DESARMAMENTO: A Favor ou Contra?

Gilberto Vieira de Rezende
calcadense@bol.com.br

 

Essa é uma boa questão que poderia ser mais bem discutidas por todos. As estatísticas não mentem. No Brasil, os números de mortes causadas por armas de fogo são alarmantes e o problema, diga-se de passagem, gravíssimo, deve ser encarado como sendo de segurança pública nacional. É inadmissível que qualquer pessoa possa ter uma arma de fogo registrada em seu nome e, ainda por cima, possuir autorização para andar armado ( porte de arma ).

Agora no mês de outubro de 2005, mais precisamente no dia 23, será realizado um Referendo Popular para saber da população brasileira, se concorda ou não com a proibição, em todo o território nacional, da venda de arma de fogo e munição. O problema, no meu ponto de vista, é saber se a população brasileira sabe da existência da Lei nº 10.826, de 22 de dezembro de 2003, e do Decreto nº 5.123, de 01 de julho de 2004, que a regulamentou.

Acho que é de fundamental importância para a população, o conhecimento da citada lei e do decreto que a regulamentou para, então, poder decidir se é a favor ou contra a proibição de venda de arma de fogo. Acredito que pouquíssimas pessoas, mesmo considerando que somos mais de 100 milhões de eleitores, já tenham lido o que estabelece a Lei nº 10.826, também chamada de Estatuto do Desarmamento. Por exemplo, a lei determina que o interessado em manter uma arma de fogo em seu domicílio deverá declarar sua efetiva necessidade, apresentar certidões de antecedentes criminais, não estar respondendo a inquérito policial ou a processo criminal, apresentar documento que comprove sua ocupação lícita e residência certa e comprovar sua capacidade técnica e aptidão psicológica para o manuseio de arma. Somente após a apresentação de toda essa documentação, o interessado em comprar uma arma receberá autorização para a compra. Essa arma será registrada em um sistema nacional de armas, onde será possível ter o controle de toda a vida da arma de fogo, desde o momento em que foi produzida ou importada, se foi destinada às forças de segurança ou se foi posta à venda no mercado, para quem foi vendida e se quem a comprou mantém seu registro atualizado. Dessa forma, o sistema de armas será capaz de rastrear o momento em que a arma saiu da legalidade e a partir daí iniciar as investigações.

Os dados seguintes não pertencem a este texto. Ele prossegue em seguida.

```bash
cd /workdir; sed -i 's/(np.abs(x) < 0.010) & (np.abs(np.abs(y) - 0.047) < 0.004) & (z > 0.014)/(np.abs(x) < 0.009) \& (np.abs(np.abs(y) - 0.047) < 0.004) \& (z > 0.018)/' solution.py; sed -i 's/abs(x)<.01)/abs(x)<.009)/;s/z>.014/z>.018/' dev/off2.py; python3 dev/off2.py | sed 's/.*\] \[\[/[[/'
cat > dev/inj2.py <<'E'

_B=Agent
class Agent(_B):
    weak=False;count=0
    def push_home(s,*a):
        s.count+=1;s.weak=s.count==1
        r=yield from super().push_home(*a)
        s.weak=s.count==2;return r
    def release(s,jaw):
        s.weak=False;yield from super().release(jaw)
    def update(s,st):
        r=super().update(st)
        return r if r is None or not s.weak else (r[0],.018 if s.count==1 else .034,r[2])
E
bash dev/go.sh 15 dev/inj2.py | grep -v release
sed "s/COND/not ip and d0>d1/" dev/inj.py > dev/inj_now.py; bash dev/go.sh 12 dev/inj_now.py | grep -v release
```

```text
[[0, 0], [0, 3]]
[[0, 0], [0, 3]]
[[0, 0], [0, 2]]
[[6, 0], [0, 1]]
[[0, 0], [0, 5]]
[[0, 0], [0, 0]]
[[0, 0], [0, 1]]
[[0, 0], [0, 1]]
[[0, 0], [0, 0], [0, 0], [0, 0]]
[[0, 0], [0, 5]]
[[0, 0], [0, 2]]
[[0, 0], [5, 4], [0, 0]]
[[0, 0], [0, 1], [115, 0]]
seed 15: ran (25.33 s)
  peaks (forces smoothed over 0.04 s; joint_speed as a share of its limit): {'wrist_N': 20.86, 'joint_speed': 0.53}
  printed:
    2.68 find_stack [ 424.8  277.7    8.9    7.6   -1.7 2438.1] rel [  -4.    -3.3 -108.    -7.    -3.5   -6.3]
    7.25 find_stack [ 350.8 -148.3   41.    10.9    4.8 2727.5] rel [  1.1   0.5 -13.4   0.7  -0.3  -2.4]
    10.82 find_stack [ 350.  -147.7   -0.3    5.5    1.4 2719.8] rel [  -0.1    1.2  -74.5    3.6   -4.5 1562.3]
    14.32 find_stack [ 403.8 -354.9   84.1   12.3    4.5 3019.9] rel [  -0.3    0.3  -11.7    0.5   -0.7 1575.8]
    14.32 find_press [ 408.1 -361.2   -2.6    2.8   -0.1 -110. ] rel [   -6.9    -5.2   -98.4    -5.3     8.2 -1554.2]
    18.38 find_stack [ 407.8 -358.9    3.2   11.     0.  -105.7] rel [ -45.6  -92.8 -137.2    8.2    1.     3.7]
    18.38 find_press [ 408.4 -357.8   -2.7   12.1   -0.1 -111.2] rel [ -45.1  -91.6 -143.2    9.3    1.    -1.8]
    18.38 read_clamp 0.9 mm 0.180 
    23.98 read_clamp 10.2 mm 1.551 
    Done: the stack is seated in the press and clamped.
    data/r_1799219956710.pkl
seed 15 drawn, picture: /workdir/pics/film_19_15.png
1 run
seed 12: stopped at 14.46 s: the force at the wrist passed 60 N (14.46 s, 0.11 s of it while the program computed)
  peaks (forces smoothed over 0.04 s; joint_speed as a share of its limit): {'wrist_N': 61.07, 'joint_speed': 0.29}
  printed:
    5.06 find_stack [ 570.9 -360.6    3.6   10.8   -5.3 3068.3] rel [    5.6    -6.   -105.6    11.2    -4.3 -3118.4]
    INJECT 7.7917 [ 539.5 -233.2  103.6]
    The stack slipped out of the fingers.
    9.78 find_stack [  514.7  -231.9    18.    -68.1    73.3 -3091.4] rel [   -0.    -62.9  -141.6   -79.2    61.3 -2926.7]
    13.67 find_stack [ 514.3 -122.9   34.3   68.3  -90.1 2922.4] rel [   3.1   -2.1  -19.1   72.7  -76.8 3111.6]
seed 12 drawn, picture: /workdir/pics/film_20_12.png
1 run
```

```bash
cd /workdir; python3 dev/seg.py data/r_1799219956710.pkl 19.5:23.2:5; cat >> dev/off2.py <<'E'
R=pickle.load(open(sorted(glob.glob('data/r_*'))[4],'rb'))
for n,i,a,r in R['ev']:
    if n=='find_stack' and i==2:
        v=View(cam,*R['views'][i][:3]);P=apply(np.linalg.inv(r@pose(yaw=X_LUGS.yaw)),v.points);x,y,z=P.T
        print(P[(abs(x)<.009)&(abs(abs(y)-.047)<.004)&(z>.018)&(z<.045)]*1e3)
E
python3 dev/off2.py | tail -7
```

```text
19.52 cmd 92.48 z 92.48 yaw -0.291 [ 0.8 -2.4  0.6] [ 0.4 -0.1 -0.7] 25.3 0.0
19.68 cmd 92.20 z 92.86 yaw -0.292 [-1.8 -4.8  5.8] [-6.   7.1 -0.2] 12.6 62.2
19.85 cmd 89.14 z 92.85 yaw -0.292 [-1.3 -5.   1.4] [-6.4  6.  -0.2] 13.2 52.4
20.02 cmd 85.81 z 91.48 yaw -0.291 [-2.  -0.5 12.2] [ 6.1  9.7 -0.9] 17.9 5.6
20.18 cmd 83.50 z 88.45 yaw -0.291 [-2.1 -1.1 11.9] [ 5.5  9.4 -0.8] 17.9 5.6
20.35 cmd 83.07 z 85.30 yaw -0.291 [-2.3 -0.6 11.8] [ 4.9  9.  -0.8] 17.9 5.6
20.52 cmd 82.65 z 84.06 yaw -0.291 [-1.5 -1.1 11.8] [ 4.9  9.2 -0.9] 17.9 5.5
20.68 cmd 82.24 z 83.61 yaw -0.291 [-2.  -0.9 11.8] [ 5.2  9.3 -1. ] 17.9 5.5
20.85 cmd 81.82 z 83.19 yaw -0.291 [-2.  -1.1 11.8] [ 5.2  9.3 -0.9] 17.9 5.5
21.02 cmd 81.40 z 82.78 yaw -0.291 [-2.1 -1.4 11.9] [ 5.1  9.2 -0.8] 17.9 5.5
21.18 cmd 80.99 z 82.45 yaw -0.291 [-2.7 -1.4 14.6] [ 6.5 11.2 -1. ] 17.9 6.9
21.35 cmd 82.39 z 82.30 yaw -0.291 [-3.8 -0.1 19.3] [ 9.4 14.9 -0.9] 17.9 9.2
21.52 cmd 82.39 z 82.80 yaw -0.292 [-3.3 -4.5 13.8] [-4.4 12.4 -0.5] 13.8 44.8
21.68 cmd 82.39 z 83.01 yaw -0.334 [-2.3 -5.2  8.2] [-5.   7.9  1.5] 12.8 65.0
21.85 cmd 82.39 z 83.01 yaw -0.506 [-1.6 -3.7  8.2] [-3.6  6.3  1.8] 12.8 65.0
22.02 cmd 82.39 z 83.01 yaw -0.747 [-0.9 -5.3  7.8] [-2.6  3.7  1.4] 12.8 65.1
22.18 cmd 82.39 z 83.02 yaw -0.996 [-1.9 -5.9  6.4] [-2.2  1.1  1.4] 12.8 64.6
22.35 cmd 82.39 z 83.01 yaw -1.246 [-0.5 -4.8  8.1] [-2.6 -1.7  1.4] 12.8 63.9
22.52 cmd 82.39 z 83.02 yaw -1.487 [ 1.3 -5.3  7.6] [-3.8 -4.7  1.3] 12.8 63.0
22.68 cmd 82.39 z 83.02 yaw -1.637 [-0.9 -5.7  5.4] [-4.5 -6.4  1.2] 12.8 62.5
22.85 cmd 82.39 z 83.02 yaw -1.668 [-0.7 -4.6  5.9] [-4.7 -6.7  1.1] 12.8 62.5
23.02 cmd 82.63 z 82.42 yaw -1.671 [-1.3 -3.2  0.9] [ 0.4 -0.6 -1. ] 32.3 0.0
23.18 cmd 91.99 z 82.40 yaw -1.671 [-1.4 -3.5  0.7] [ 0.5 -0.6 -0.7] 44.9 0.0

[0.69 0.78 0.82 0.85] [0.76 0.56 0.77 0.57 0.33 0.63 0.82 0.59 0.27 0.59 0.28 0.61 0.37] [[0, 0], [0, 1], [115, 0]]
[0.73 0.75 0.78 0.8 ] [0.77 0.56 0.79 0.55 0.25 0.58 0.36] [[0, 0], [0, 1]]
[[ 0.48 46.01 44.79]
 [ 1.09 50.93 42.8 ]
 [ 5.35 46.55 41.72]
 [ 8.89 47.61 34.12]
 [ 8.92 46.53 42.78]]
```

A Lei nº 10.826 também define quem pode ter porte de arma, quais os procedimentos para quem já possui arma registrada e qual o órgão responsável pelo registro. No caso, quando a arma for de uso permitido, é a Polícia Federal. Quando for de uso restrito, é o Comando do Exército. A lei determina que quem quiser ficar com arma de fogo deverá registrá-la, e somente poderá tê-la sob sua posse no interior de sua residência.

Como toda lei promulgada no Brasil, falta uma melhor divulgação e fazer os esclarecimentos necessários a toda população. Infelizmente em nosso país existe uma triste sina. Existem as leis “que pegam” e as “que não pegam”. Se houvesse uma maior divulgação desse Estatuto do Desarmamento, a população poderia e saberia melhor analisar a proposta do Referendo Popular que pergunta se a venda de arma de fogo e munição deve ser proibida ou não, no Brasil.

Com a crise de segurança pública por que possam todos os estados do Brasil, com a falta de efetivo de policiais, com o despreparo profissional da tropa e, conseqüentemente, com o baixo nível da remuneração, em contraste com o poderio de armas e recursos cada vez maiores dos marginais, aliada a uma maior organização das quadrilhas, é inconcebível proibir o cidadão de bem de se proteger e à sua família. Não quero dizer com isso que violência se combate com mais violência, muito pelo contrário. O combate a violência e ao crime organizado se dá com uma polícia melhor preparada, mais bem equipada e capacitada, com uma justiça mais ágil e com leis menos dúbias.

Da forma como está sendo conduzido o Referendo Popular, saindo vencedor o Sim ou o Não, o perdedor já é conhecido – a população brasileira. Seria muito mais proveitoso se o tempo e os recursos públicos que serão despendidos nesse Referendo, fossem utilizados para divulgar o Estatuto do Desarmamento ( Lei nº 10.826 ), conscientizando a população da responsabilidade que é possuir uma arma de fogo, das providências para o registro da arma e das conseqüências legais e criminais quando a arma sai dos limites da legalidade.